When assessing drug side effects we need to be able to judge what the likelihood is of it causing side effects. The study team has today published a new analysis of the trial data directly addressing that question. It used a method similar to that used by codebreakers during the Second World War, called Bayesian analysis, to directly estimate the strength of evidence that varenicline causes psychiatric problems. The analysis provided strong evidence that in people without a psychiatric history varenicline does not increase risk of psychiatric problems. In people with a psychiatric history it found that it probably did not lead to psychiatric problems but with less certainty. When it came to causing serious psychiatric problems, even in this group it provided strong evidence of no adverse effect of the drug.
Dr. Emma Beard (UCL Behavioural Science and Health), who led the analysis, commented “The shadow of psychiatric problems has arguably cost thousands of lives by putting people off using varenicline to help them stop, and doctors off prescribing it. This analysis should provide further reassurance to smokers and clinicians that this is a safe, life-saving drug.”
Professor Robert West, (also UCL), who was senior author on the paper, said “In my view, this kind of Bayesian analysis should be standard for assessing all drug side effects, including for example, COVID-19 vaccines.
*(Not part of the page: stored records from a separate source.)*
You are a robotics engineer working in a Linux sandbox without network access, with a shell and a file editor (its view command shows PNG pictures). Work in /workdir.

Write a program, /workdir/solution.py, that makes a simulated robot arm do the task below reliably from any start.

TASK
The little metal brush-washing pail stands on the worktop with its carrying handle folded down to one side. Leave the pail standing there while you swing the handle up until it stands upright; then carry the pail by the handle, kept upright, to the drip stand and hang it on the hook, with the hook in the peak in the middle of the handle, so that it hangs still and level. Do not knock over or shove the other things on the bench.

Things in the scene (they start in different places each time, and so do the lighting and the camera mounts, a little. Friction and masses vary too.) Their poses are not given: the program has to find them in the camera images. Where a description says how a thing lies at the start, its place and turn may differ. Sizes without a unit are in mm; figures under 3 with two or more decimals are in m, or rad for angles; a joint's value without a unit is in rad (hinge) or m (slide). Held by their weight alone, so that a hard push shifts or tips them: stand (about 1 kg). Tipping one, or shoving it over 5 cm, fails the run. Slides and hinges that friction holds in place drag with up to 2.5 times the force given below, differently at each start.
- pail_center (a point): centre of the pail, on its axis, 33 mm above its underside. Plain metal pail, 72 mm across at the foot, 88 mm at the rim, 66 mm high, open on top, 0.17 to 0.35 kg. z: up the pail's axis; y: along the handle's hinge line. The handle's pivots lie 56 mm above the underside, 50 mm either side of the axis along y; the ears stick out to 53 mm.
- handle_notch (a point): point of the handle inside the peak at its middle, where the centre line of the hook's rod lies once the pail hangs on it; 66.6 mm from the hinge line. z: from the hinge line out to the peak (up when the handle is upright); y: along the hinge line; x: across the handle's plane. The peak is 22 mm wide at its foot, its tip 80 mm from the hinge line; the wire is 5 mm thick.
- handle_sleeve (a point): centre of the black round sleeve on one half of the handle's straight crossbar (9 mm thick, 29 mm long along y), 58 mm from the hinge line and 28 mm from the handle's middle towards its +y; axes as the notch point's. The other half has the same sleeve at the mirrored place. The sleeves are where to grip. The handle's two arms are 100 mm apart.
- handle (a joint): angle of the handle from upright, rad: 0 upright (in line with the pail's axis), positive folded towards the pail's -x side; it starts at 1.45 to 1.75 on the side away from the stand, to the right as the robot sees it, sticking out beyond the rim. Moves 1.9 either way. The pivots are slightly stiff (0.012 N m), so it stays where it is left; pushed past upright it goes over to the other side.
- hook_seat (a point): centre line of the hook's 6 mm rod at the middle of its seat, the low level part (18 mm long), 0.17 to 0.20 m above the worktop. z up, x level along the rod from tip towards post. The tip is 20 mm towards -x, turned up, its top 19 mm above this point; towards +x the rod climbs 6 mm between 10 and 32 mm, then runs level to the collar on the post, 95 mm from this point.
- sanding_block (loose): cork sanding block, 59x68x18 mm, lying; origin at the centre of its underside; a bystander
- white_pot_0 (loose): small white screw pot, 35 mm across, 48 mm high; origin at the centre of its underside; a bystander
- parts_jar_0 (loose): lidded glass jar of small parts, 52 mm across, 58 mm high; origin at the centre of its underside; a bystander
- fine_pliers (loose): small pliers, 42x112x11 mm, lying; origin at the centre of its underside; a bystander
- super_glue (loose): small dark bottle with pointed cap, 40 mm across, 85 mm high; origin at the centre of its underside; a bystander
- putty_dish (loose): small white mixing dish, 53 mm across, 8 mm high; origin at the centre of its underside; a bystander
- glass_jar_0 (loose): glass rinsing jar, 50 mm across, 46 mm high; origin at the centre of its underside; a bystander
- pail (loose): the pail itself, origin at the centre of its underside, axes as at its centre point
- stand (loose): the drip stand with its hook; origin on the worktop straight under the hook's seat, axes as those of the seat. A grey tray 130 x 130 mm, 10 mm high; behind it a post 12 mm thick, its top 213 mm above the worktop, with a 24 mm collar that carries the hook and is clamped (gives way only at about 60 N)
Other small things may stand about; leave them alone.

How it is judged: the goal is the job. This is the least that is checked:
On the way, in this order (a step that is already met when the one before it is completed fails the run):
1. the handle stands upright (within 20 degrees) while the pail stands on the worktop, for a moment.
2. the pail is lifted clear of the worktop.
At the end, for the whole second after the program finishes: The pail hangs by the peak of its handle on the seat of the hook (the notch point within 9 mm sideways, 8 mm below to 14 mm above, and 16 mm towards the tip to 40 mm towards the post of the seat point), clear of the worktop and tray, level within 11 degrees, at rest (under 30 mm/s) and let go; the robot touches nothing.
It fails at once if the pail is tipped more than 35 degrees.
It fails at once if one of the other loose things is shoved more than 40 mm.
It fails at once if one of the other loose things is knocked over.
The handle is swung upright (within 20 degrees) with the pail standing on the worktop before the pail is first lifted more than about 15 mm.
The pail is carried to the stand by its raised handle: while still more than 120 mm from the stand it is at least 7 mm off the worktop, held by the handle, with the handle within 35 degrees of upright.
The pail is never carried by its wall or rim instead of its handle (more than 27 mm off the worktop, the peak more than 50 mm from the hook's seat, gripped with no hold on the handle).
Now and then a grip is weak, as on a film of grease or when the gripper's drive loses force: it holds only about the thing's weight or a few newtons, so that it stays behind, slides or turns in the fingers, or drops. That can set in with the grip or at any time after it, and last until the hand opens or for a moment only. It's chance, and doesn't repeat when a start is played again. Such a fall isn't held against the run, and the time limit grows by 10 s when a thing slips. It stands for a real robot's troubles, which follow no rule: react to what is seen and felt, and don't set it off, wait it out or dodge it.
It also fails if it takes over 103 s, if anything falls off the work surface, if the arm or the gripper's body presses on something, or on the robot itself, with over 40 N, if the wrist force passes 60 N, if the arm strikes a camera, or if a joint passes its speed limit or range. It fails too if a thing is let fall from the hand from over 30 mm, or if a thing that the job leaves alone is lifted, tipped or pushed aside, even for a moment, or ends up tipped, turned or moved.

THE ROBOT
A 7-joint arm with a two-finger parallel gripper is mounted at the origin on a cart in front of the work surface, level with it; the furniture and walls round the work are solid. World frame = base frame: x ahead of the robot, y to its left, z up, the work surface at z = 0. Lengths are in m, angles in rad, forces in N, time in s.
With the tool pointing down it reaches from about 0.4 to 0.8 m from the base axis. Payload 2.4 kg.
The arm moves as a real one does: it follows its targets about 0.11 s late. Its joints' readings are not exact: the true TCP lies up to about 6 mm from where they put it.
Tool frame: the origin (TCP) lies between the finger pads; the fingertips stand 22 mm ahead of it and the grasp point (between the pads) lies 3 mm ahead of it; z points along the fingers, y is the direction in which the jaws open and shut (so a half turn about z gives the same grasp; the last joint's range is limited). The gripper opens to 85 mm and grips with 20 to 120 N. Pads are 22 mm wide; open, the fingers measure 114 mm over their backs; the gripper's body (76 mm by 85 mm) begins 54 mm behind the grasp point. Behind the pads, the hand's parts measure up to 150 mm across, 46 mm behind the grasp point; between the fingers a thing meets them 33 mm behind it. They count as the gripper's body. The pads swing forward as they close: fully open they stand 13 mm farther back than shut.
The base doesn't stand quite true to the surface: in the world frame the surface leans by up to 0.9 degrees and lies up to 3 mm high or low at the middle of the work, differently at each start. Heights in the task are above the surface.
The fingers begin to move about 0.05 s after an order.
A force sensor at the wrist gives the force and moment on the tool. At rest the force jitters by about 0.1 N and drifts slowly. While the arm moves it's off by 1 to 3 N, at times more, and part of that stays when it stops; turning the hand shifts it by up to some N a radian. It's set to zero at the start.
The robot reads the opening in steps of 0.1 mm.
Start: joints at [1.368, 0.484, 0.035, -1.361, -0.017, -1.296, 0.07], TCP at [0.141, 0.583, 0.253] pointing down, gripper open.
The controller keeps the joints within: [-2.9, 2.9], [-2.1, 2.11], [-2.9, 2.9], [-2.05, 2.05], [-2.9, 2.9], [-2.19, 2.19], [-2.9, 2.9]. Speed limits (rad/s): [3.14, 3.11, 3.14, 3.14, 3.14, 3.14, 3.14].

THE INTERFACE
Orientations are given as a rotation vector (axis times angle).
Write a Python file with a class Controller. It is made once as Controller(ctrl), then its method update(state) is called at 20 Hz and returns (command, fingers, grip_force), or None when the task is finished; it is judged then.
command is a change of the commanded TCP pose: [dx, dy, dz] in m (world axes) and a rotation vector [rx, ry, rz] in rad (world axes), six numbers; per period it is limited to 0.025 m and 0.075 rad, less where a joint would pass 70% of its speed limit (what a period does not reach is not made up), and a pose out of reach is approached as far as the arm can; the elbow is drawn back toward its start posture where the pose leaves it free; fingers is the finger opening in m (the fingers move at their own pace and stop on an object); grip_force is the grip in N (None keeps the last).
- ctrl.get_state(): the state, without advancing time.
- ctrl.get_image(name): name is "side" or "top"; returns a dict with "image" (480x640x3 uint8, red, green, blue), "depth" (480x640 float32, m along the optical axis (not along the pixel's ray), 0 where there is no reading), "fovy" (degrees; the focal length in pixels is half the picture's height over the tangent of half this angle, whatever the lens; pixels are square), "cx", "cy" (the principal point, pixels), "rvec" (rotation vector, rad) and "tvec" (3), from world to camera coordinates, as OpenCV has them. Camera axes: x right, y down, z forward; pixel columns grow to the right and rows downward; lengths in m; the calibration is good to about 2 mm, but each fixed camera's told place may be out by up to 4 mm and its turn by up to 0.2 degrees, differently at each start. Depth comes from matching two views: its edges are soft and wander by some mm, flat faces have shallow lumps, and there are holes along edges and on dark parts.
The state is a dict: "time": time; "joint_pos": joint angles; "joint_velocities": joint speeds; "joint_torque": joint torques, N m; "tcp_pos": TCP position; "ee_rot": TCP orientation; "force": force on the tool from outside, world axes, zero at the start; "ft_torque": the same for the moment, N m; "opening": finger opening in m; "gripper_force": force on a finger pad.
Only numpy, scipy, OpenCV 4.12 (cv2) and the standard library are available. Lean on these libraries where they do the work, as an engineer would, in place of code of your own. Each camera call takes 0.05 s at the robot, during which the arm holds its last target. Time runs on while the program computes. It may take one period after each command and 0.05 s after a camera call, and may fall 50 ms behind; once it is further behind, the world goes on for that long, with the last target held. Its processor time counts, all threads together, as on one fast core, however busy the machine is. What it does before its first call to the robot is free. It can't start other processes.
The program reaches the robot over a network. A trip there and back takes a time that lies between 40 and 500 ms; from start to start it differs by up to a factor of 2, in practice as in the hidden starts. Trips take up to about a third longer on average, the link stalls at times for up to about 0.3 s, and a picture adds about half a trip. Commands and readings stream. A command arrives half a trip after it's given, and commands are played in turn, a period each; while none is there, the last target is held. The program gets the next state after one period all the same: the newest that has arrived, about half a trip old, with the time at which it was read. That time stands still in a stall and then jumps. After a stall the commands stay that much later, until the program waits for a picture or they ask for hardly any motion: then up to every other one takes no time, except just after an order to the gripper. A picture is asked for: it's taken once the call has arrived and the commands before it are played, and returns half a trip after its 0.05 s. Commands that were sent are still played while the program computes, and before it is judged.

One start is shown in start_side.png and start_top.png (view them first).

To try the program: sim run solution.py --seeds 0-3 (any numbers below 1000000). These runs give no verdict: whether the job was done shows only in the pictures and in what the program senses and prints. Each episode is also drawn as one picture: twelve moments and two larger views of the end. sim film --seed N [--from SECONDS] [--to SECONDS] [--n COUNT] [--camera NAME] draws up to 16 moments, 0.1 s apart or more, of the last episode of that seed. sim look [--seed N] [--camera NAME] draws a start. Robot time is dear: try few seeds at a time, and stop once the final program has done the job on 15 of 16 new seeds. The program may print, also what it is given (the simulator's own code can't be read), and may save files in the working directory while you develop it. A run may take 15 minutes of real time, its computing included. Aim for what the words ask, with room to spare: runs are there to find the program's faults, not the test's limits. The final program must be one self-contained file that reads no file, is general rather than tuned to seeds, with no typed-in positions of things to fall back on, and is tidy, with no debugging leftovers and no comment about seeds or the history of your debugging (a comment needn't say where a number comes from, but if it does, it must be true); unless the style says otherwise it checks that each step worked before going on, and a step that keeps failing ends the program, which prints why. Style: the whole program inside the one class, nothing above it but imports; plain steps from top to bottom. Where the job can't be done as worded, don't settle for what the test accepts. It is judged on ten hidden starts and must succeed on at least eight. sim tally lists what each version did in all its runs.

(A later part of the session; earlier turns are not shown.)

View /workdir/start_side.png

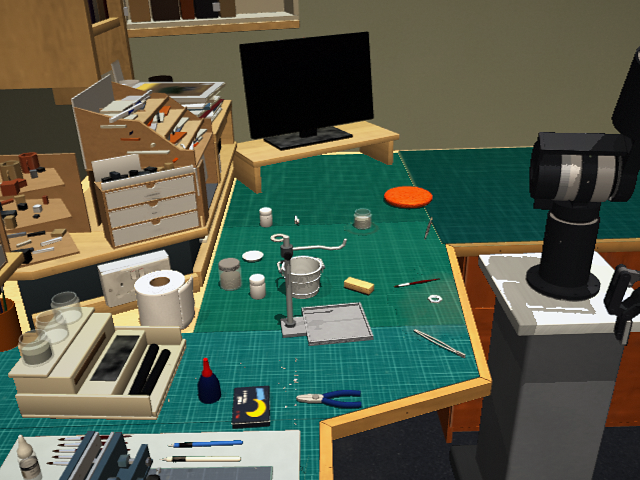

It directly answers the question we want answered: what is the strength of evidence that the drug has side effects? I’d like to see all studies of side effects use this approach in future.”
Reference: “Estimation of risk of neuropsychiatric adverse events from varenicline, bupropion and nicotine patch versus placebo: secondary analysis of results from the EAGLES trial using Bayes factors” by Emma Beard, Sarah E. Jackson, Robert M. Anthenelli, Neal L. Benowitz, Lisa St. Aubin, Thomas McRae, David Lawrence, Cristina Russ, Alok Krishen, A. Eden Evins and Robert West, 22 April 2021, Addiction.